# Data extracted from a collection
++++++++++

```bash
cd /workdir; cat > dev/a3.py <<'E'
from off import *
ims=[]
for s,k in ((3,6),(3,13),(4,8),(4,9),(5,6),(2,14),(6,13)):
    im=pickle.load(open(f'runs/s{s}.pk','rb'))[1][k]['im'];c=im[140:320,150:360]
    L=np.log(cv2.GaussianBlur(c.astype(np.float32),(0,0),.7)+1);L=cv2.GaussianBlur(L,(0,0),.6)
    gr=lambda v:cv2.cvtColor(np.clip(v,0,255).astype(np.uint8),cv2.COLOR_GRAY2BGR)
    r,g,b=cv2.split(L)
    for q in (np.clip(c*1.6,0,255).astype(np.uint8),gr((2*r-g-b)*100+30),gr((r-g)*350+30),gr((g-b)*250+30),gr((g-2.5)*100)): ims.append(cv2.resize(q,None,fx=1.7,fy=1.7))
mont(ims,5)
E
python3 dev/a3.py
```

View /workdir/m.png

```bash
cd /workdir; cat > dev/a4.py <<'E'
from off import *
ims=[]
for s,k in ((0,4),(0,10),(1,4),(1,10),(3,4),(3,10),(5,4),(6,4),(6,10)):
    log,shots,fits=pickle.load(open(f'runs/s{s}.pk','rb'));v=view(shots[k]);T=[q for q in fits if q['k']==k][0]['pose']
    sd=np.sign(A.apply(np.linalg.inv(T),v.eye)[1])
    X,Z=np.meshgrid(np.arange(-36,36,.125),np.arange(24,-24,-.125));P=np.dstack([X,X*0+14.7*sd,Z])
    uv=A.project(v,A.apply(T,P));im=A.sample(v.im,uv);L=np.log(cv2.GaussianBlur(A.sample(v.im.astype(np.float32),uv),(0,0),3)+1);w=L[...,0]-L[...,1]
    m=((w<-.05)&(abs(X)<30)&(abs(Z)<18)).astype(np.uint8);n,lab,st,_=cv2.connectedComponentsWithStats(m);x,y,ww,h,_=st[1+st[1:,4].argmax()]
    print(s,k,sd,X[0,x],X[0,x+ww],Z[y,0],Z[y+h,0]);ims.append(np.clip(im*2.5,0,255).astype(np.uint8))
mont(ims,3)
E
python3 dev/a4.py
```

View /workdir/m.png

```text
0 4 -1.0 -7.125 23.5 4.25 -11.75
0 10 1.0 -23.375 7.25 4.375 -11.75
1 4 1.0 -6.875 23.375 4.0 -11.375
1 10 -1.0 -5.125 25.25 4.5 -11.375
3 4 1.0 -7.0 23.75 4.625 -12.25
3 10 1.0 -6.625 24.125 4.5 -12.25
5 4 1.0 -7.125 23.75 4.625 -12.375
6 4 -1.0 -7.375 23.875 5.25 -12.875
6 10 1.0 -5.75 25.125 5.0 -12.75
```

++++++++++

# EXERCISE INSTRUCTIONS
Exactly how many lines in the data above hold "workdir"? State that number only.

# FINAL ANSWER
4